Flavoured drinks without sugar can be perceived as sweet – and now researchers know why. A new study from Karolinska Institutet in Sweden, published in the journal Nature Communications, reveals that the brain interprets certain aromas as taste.
When we eat or drink, we don’t just experience taste, but rather a ‘flavour’. This taste experience arises from a combination of taste and smell, where aromas from food reach the nose via the oral cavity, known as retronasal odour. Researchers at Karolinska Institutet have now shown that the brain integrates these signals earlier than previously thought – already in the insula, a brain region known as the taste cortex – before the signals reach the frontal cortex, which controls our emotions and behaviour.
“We saw that the taste cortex reacts to taste-associated aromas as if they were real tastes,” explains lead author Putu Agus Khorisantono, researcher at the Department of Clinical Neuroscience, Karolinska Institutet. “The finding provides a possible explanation for why we sometimes experience taste from smell alone, for example in flavoured waters. This underscores how strongly odours and tastes work together to make food pleasurable, potentially inducing craving and encouraging overeating of certain foods.”
The study involved 25 healthy adults who were first taught to recognise both a sweet taste and a savoury taste through combinations of taste and smell. This was followed by two brain imaging sessions using functional magnetic resonance imaging (fMRI), in which the participants were given either a tasteless aroma or a taste without smell. The researchers trained an algorithm to recognise patterns in brain activity for sweet and savoury tastes, and then tested whether the same patterns could be identified when the participants were only given aromas.
May be relevant for our eating habits
The results showed that aromas that are perceived as sweet or savoury not only activated the same parts of the brain’s taste cortex as the actual tastes but that they evoke similar patterns of activation. This overlap was particularly evident in the parts of the taste cortex that are linked to the integration of sensory impressions.

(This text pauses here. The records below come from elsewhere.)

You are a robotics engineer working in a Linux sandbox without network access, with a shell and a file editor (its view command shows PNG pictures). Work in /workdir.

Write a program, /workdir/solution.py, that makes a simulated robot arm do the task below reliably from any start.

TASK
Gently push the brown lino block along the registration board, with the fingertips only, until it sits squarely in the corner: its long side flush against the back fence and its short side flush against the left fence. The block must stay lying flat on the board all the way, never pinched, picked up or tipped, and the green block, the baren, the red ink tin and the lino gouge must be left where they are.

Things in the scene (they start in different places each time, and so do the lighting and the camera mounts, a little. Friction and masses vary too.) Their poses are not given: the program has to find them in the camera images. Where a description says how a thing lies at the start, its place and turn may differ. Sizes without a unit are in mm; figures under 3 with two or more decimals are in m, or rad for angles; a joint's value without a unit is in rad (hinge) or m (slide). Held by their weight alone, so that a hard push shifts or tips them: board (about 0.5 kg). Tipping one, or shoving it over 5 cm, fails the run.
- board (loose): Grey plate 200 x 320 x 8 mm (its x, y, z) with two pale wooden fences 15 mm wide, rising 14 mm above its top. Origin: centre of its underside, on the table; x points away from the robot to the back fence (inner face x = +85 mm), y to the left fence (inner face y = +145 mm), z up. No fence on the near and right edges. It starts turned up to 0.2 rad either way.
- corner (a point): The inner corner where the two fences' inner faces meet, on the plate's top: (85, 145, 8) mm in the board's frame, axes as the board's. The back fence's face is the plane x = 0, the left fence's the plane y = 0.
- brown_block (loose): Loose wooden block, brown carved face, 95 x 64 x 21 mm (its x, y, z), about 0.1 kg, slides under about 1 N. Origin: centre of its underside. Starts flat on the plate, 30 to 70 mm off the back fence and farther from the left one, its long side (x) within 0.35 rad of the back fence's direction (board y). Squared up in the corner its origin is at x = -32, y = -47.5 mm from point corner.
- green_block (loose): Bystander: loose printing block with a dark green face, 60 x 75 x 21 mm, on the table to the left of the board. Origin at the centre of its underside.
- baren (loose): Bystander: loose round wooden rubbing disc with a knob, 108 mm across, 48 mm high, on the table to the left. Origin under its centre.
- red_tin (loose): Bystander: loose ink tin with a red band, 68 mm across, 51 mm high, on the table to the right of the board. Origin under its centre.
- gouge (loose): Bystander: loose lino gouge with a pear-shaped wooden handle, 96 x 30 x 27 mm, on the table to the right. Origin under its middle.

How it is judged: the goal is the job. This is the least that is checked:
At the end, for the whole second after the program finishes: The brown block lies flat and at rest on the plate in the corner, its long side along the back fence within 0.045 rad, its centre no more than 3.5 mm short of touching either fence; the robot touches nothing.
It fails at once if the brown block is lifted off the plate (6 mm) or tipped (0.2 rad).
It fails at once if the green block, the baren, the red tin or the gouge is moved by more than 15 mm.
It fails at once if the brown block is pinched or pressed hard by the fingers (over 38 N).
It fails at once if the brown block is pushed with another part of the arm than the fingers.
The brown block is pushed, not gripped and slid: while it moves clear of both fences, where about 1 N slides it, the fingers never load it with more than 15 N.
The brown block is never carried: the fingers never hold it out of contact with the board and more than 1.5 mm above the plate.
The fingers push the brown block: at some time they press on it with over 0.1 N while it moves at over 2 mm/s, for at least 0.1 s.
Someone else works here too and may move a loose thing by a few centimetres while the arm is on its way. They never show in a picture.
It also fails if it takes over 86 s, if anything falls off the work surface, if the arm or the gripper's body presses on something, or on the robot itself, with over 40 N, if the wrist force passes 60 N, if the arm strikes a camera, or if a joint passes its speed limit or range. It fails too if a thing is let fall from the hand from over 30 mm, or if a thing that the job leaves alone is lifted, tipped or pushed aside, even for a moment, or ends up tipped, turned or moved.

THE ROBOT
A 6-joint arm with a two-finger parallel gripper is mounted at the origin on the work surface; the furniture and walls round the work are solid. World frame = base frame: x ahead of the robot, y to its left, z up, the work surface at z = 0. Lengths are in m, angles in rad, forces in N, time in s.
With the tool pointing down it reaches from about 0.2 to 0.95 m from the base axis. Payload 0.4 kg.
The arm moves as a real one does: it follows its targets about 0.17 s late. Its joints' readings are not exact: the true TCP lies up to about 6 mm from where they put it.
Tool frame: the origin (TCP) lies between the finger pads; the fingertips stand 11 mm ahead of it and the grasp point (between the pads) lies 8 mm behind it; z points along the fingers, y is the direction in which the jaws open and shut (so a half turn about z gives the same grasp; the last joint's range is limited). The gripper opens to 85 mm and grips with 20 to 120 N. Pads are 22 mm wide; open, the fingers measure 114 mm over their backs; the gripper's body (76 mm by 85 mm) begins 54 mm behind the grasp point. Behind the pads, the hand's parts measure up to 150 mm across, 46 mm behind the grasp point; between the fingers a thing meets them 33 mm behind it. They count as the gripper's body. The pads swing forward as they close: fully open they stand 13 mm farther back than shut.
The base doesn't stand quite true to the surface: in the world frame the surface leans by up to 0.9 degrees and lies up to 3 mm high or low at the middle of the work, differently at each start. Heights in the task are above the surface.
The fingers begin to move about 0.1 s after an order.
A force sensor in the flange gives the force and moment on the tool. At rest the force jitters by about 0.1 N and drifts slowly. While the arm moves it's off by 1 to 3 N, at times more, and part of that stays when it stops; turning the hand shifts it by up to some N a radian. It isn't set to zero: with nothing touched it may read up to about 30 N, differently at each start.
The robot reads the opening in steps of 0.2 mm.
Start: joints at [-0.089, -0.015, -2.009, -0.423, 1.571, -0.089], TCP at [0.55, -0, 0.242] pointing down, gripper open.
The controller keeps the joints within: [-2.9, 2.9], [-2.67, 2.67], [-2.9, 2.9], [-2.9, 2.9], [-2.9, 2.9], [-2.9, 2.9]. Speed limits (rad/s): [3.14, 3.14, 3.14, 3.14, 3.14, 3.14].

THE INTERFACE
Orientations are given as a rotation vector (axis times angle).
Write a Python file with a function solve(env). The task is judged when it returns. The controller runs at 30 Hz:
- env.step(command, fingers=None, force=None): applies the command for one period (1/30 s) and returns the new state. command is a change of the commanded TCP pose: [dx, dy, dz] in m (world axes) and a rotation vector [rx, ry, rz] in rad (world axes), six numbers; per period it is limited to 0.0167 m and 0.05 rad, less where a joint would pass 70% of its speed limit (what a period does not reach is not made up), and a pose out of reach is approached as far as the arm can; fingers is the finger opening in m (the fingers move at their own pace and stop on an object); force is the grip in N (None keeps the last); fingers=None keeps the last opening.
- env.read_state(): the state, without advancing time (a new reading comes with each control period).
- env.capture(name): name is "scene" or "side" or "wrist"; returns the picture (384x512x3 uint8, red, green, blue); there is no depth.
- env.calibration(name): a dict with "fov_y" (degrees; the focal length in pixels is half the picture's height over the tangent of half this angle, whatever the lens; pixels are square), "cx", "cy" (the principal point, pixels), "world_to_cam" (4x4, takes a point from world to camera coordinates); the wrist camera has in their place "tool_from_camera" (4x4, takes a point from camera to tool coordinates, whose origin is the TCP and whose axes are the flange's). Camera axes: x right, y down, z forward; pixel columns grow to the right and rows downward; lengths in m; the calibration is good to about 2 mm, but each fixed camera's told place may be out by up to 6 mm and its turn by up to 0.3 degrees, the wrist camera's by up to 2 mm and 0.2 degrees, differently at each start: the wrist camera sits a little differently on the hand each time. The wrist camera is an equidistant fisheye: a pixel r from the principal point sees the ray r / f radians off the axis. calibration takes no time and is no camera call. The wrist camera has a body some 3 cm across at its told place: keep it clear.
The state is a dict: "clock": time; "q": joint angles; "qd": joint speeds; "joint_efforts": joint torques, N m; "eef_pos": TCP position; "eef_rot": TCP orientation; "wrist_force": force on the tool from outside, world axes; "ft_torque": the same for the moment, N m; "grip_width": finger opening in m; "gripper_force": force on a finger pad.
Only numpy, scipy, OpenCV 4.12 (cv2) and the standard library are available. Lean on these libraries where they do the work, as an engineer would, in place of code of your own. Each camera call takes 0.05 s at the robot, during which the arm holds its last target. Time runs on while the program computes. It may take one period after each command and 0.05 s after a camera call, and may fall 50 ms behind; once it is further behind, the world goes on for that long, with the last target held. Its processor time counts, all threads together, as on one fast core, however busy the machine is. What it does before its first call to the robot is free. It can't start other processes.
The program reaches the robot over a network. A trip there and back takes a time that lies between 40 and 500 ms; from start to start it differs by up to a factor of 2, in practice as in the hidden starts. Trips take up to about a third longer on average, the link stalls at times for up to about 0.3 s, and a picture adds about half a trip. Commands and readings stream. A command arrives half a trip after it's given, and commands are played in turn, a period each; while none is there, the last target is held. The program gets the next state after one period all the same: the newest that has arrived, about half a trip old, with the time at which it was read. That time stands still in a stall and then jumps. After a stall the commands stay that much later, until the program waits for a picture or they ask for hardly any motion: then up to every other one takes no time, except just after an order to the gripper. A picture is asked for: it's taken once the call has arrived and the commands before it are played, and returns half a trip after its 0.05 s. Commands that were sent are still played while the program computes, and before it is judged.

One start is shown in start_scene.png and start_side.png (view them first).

“This shows that the brain does not process taste and smell separately, but rather creates a joint representation of the flavour experience in the taste cortex,” says the study’s last author, Janina Seubert, senior researcher at the same department at Karolinska Institutet. “This mechanism may be relevant for how our taste preferences and eating habits are formed and influenced.”
The researchers now plan to investigate whether the same mechanism applies to external smells, known as orthonasal odours.
“We want to find out whether the activation pattern in the brain’s taste cortex changes from salty to sweet when we walk from the cheese aisle to the pastries in the supermarket,” says Putu Agus Khorisantono. “If so, this could have a significant impact on the foods we choose to consume.”
The study was conducted in collaboration with researchers in Turkey and was funded by the European Research Council (ERC) and the Swedish Research Council. The researchers declare no conflicts of interest.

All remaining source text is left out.